Keberadaan mereka juga muncul di Inggris sebagai sebuah gerakan kesetaraan yang menuntut akan kemudahan dalam akses sosial dan ekonomi. Misalnya tahun 2010, munculnya gerakan kesetaraan gender di Inggris yang mengatakan bahwa identitas gender adalah salah satu aspek yang harus dilindungi. Namun, perjuangan itu membutuhkan waktu hingga 10 tahun untuk memberikan pemahaman bahwa seluruh identitas gender yang dimaksud juga mencakup orang-orang non-binary.

Jika melihat negara-negara seperti Inggris dan Amerika, kesetaraan itu diekspresikan dalam hal rekrutmen pekerjaan. Misalnya, dalam mengisi identitas gender bagi pelamar pekerja. Terdapat pilihan queer atau non-binary bagi orang yang menganggap dirinya sebagai gender netral. Bahkan sebagai aspek yang sangat privasi, terdapat pilihan not preferred atau bahkan tanda X sebagai identitas gender mereka untuk menunjukkan bahwa mereka bukan sebagai laki-laki atau perempuan. 

Tak hanya itu, identitas ini bahkan menginvasi transformasi bahasa dalam penggunaan subjek dan pronoun sebagai penanda identitas gender. Misalnya, orang-orang yang menganggap dirinya non-binary akan menggunakan subjek jamak they serta pronoun kata them sebagai pasangan subjek mereka yang dianggap identitas netral.
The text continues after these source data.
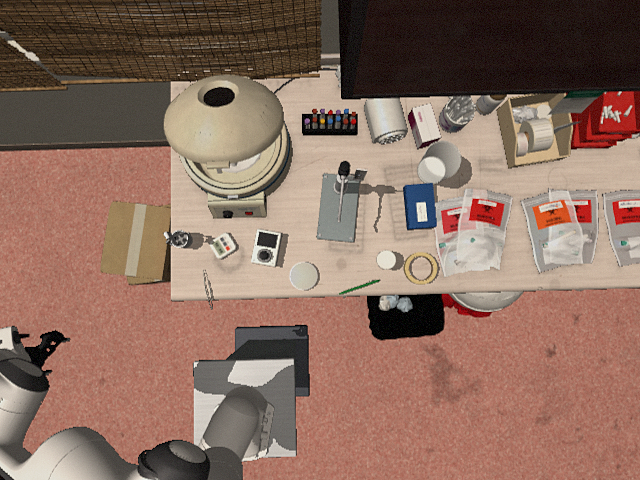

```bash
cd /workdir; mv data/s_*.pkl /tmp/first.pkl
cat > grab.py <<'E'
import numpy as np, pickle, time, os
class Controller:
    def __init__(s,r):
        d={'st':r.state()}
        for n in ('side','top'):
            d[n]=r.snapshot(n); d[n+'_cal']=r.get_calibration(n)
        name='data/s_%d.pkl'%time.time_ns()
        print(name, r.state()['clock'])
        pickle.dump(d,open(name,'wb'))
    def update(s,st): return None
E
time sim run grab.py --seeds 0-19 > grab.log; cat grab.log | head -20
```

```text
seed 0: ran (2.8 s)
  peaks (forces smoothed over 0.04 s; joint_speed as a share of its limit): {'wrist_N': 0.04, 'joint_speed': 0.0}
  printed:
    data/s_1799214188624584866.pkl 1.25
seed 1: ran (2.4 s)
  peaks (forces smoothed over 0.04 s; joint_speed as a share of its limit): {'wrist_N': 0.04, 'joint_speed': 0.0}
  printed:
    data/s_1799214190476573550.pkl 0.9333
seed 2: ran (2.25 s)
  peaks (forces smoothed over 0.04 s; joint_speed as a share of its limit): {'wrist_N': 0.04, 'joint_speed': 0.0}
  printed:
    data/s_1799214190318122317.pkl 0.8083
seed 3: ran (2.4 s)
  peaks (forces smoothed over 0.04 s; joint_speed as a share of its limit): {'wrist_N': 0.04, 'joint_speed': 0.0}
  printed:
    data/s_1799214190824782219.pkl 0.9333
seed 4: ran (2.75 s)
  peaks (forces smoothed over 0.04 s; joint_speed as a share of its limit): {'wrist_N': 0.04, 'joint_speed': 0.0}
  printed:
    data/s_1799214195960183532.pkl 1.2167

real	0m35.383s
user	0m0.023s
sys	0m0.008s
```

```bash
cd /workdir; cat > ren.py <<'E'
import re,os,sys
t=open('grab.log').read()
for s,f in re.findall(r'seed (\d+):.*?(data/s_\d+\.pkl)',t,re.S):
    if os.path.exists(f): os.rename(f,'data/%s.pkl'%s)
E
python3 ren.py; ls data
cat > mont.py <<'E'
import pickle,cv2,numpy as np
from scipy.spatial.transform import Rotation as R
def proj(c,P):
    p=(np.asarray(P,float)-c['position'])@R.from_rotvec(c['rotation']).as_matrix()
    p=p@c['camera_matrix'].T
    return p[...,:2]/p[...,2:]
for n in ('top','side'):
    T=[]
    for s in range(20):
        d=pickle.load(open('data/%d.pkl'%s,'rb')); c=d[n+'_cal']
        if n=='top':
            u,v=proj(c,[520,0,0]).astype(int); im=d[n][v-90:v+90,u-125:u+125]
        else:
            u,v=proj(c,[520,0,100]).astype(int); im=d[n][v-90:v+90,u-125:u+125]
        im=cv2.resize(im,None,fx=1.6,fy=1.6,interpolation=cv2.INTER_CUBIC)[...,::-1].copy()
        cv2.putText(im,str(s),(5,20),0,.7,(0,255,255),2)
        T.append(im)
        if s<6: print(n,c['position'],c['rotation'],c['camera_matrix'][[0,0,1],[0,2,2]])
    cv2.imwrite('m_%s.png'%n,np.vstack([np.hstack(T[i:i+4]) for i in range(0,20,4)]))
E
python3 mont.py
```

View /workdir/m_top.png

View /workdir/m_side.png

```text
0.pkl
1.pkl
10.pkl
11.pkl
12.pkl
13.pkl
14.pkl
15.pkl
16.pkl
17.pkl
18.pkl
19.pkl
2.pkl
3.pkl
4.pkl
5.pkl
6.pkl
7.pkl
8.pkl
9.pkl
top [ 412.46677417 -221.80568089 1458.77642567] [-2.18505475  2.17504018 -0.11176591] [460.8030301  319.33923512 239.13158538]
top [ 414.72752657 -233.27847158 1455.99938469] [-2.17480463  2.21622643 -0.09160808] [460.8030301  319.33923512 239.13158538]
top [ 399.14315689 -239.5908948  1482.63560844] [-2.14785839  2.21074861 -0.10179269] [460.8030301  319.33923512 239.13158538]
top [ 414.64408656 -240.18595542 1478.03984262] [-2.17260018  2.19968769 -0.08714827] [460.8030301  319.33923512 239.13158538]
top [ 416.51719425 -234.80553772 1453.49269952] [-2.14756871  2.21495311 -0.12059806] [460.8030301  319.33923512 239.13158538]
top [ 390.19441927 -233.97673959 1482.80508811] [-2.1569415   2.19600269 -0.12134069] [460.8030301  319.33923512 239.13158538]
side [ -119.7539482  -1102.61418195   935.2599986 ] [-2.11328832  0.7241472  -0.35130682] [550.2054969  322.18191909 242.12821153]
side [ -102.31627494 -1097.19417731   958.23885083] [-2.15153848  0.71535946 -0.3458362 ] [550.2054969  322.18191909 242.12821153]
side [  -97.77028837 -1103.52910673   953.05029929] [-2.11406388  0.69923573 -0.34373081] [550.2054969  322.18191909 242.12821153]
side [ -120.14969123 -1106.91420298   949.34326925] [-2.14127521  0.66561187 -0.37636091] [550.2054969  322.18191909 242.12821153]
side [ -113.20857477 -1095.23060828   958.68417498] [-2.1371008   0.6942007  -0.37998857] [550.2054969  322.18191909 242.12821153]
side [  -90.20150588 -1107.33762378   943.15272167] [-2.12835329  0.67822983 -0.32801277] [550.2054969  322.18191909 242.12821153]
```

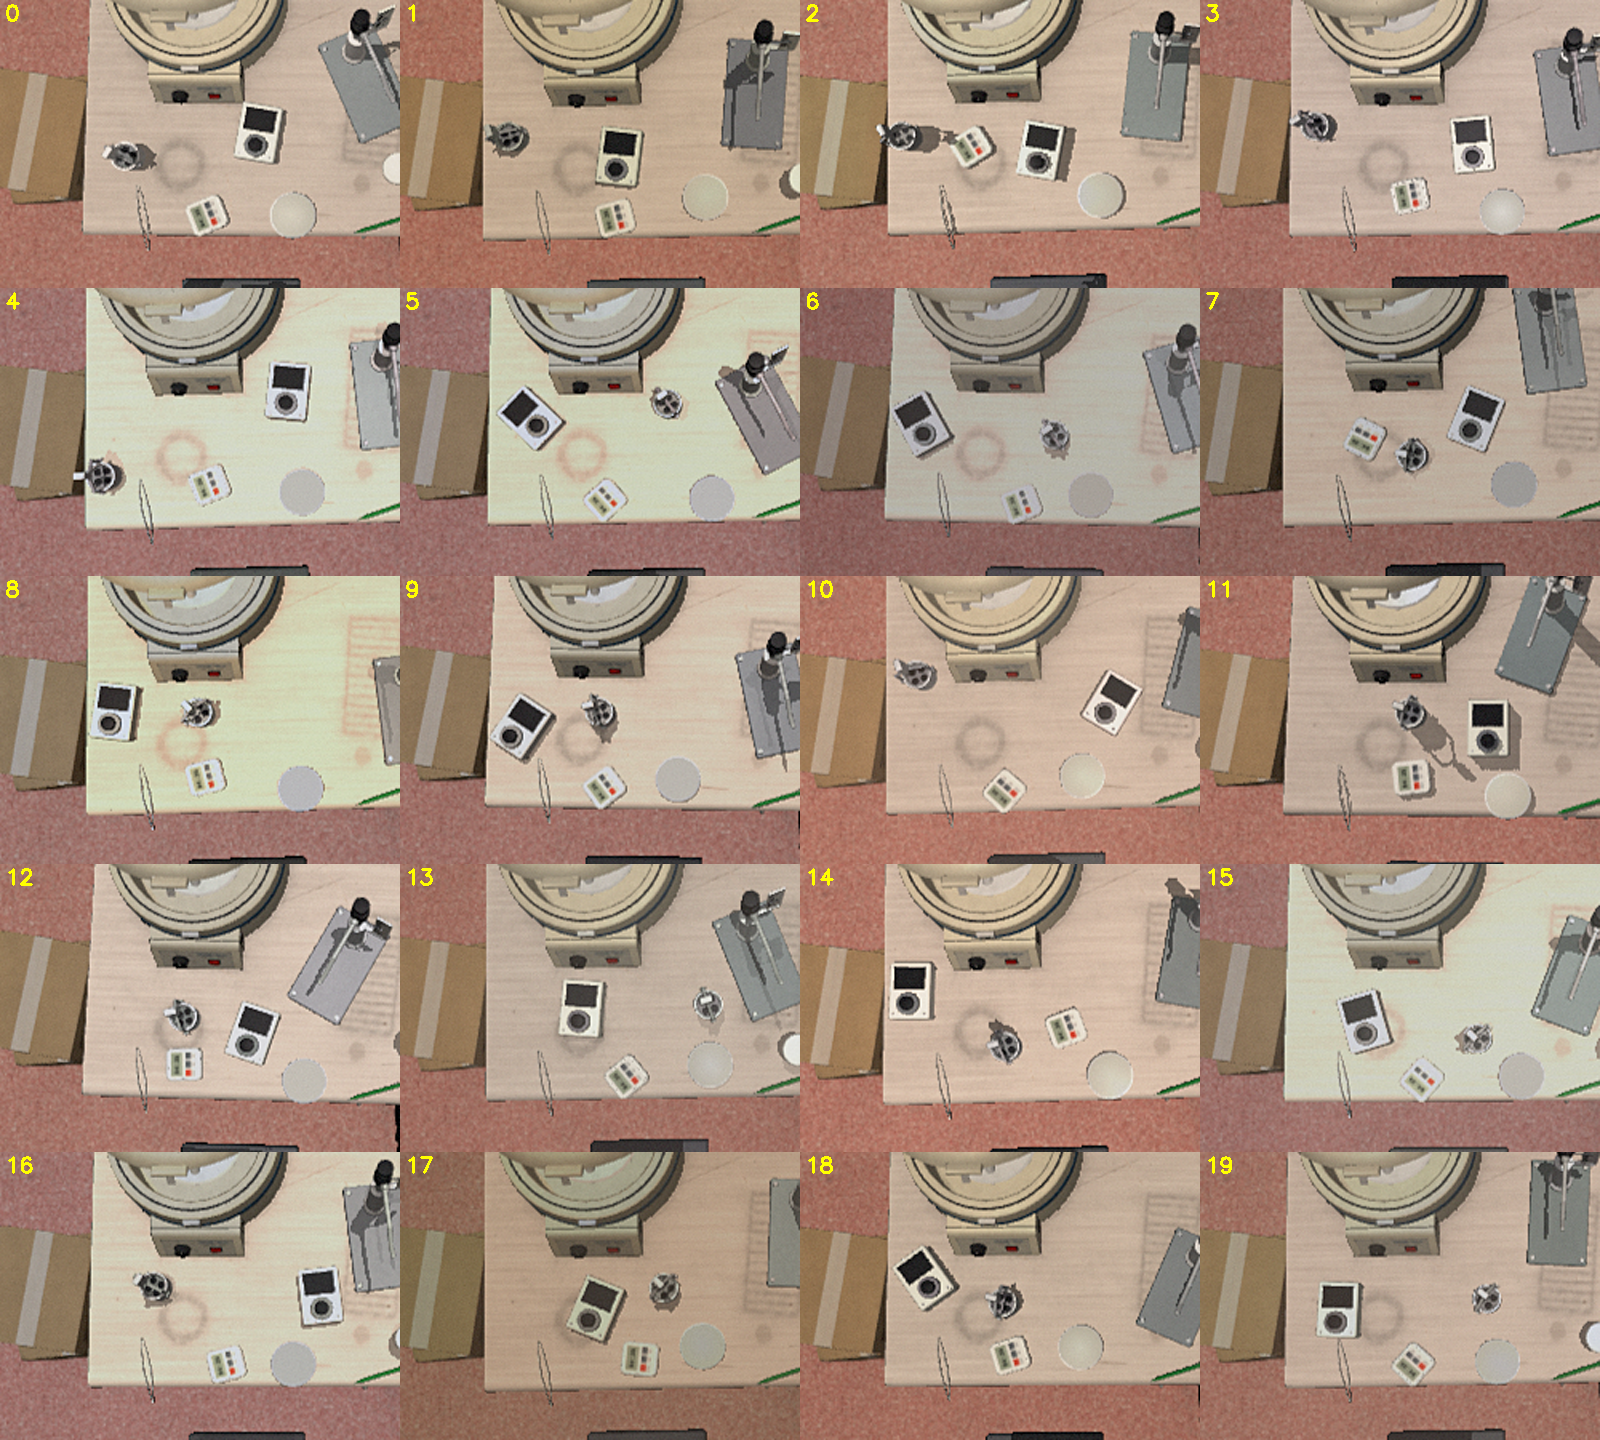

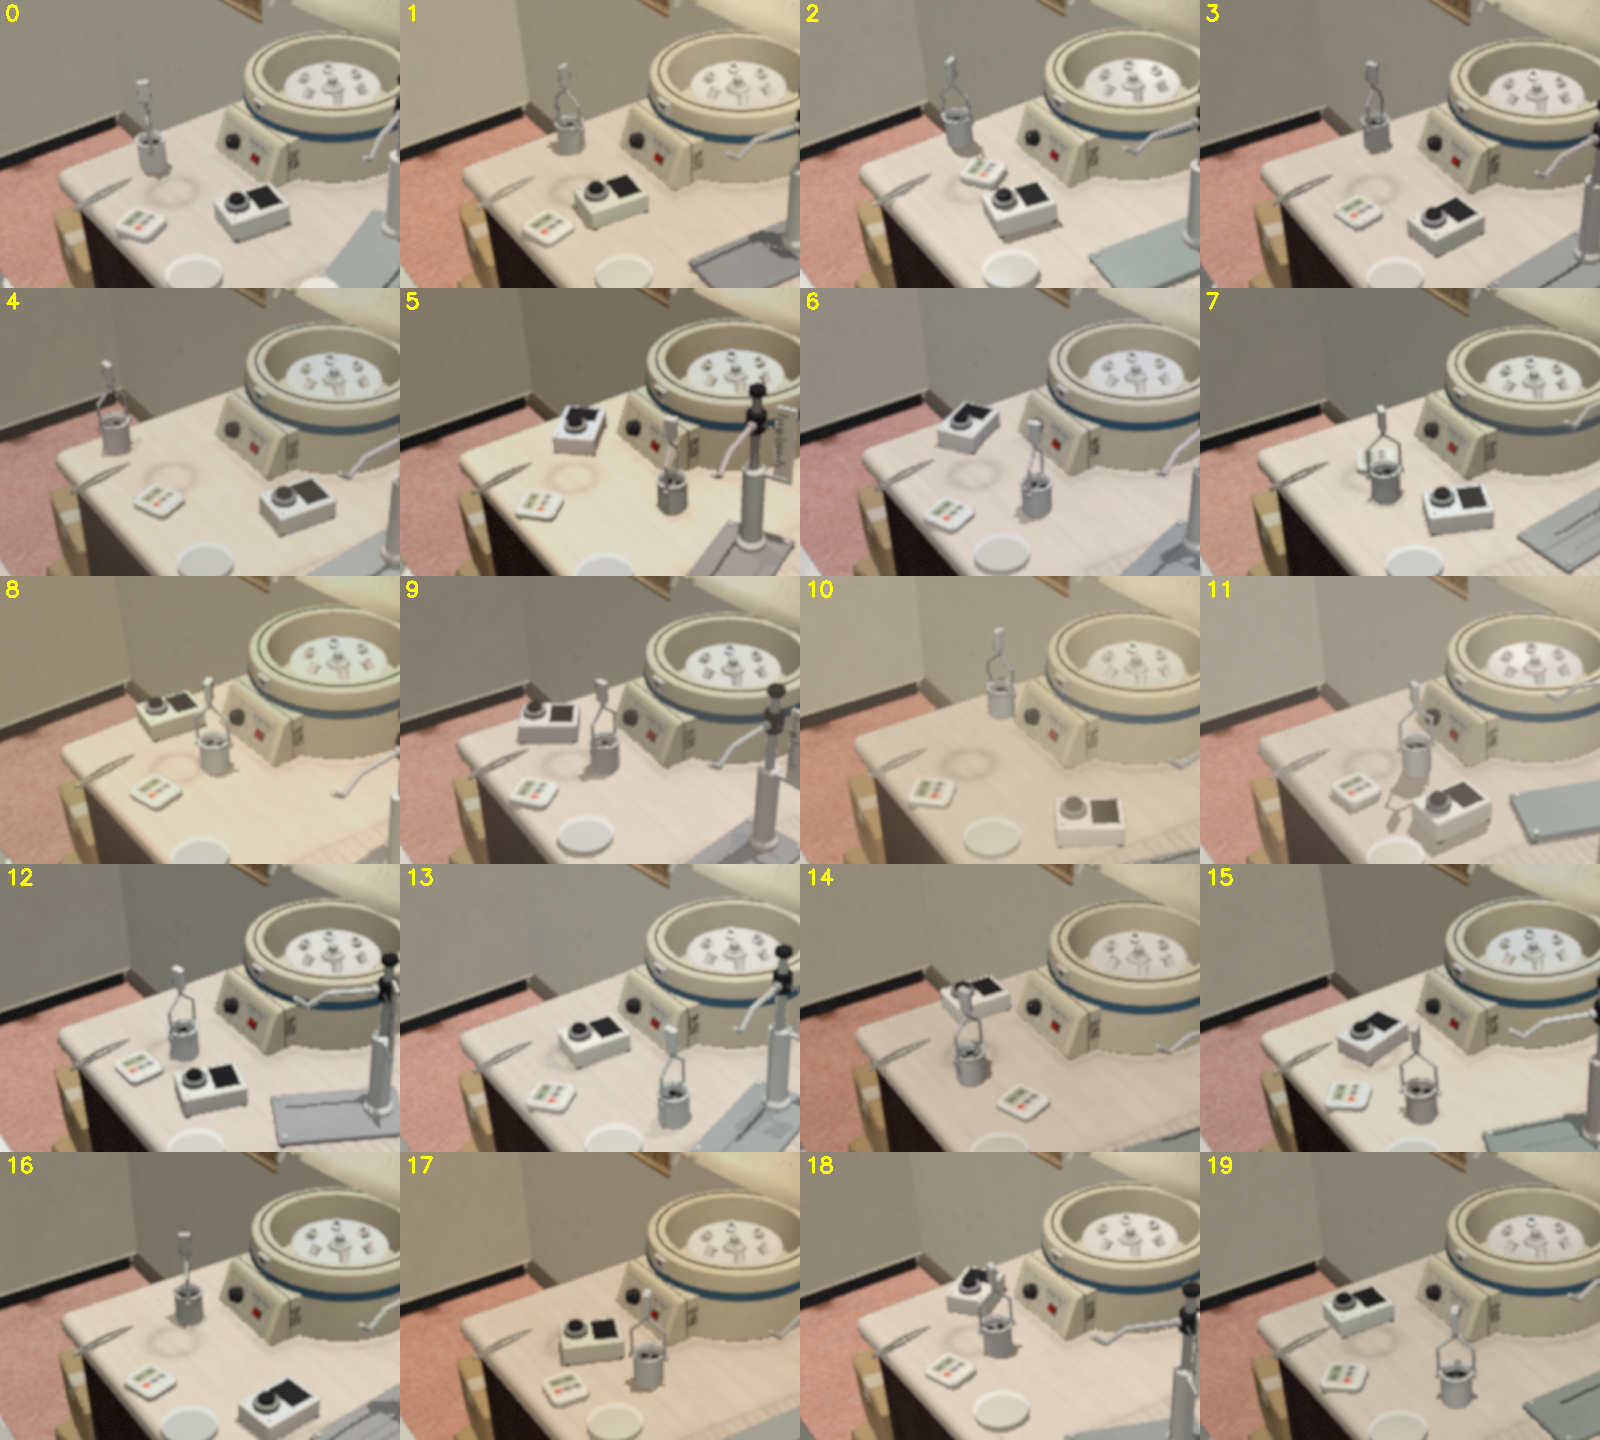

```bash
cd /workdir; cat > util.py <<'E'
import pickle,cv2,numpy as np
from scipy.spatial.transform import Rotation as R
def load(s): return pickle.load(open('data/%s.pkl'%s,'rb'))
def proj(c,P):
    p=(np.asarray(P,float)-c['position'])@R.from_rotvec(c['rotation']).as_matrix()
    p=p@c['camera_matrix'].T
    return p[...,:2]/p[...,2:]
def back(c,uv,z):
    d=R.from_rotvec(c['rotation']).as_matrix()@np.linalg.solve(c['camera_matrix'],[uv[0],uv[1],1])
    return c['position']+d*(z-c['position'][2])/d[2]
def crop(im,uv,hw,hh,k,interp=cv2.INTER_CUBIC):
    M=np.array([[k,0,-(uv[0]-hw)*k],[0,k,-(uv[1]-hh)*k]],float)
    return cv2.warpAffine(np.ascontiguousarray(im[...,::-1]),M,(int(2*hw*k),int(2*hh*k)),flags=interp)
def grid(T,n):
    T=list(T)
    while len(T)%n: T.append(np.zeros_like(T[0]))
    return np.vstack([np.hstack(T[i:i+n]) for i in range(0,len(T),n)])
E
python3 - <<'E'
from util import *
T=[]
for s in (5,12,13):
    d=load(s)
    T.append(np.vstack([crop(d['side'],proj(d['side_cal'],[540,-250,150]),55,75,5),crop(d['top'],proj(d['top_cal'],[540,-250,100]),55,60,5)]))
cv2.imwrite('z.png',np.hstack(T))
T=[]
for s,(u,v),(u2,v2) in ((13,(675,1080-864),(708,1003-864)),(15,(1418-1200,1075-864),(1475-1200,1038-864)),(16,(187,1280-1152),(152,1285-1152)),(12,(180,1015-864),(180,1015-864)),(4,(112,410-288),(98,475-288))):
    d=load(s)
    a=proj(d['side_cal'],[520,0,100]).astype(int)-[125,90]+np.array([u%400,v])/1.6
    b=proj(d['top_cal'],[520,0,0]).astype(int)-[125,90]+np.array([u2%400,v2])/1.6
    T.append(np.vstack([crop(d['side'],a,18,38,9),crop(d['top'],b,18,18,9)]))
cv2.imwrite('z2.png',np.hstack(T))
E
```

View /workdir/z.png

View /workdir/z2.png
Bagaimana dengan Indonesia?

Tentu saja perbedaan pemahaman, ideologi dan sosial budaya memberikan penerimaan yang berbeda dalam menyikapi fenomena sosial tertentu. Misal saja terkait keberadaan identitas ini dan juga toilet khusus bagi mereka. Perbedaan dalam beberapa aspek tersebut dapat menjadi permasalahan sendiri dalam menyikapi suatu realitas yang terjadi. Tentunya perbedaan itu akan menimbulkan banyak sekali pro dan kontra.

Maka dari itu, sebagaimana perjuangan feminisme yang telah mengakar-jalan di Indonesia, kiranya gerakan perjuangan identitas non-binary perlu turut saling berkait. Kondisi tersebut memungkinkan eksistensi keberadaan identitas ini perlu mendapat pengakuan. Kita lihat saja nanti.